According to the suit, the software was installed without the users' awareness or permission, reinstalled itself automatically if it was removed, and communicated with other nearby devices over Bluetooth.*
Massachusetts' Attorney General has filed for dismissal on the grounds that while they did indeed murder all those people, the point is moot because they are not murdering anyone at this precise moment in time.
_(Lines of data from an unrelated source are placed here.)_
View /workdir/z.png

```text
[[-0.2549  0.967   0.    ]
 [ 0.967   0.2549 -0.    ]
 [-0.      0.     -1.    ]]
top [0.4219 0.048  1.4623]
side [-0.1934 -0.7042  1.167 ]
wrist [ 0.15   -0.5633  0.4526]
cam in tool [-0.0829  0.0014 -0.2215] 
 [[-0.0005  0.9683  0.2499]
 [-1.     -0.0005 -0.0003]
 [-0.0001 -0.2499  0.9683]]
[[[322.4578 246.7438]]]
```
Take a moment to admire the chutzpah while you are gathering the tar and feathers.
* Disable Bluetooth when you are not actively using it. It's not so much a security hole as a security rabbit warren.
Tech News
- The Samsung 990 Pro - the company's current top of the line consumer SSD - is currently available for $129 for 2TB. (Tom's Hardware)
A year ago that would have been a good price for a 1TB model. And if you that's enough storage for your needs, the 1TB model is now just $59, which was a price reserved for bargain-basement drives not so long ago.
- Intel is set to stop making NUCs. (AnandTech)
This is their line of mini-PCs - about four inches square and two inches high - that they've been producing for the past ten years. There are numerous competitors, from Taiwanese brands like Asus and Gigabyte, to Chinese models like Minisforum and Beelink, but with Intel there was a bit more assurance that the products would still be around next year... Until there wasn't.
- Amazon says it is not a VLOP - a very large online platform - under the EU's new rules governing VLOPs. (Ars Technica)
As far as I can tell, though, the rules are very broad - EU laws tend to be like that, unlike US laws that tend to be very specific because of constitutional restrictions - and Amazon is full of shit.
- VanMoof (who?), an e-bike maker that raised $200 million, seems to have spent it all. (Tech Crunch)
Oops.
Their bikes are kind of cool: All the electrical stuff is completely hidden, so they look like regular bicycles with chunky frames. Horribly expensive, but that doesn't matter since you can't buy one anyway.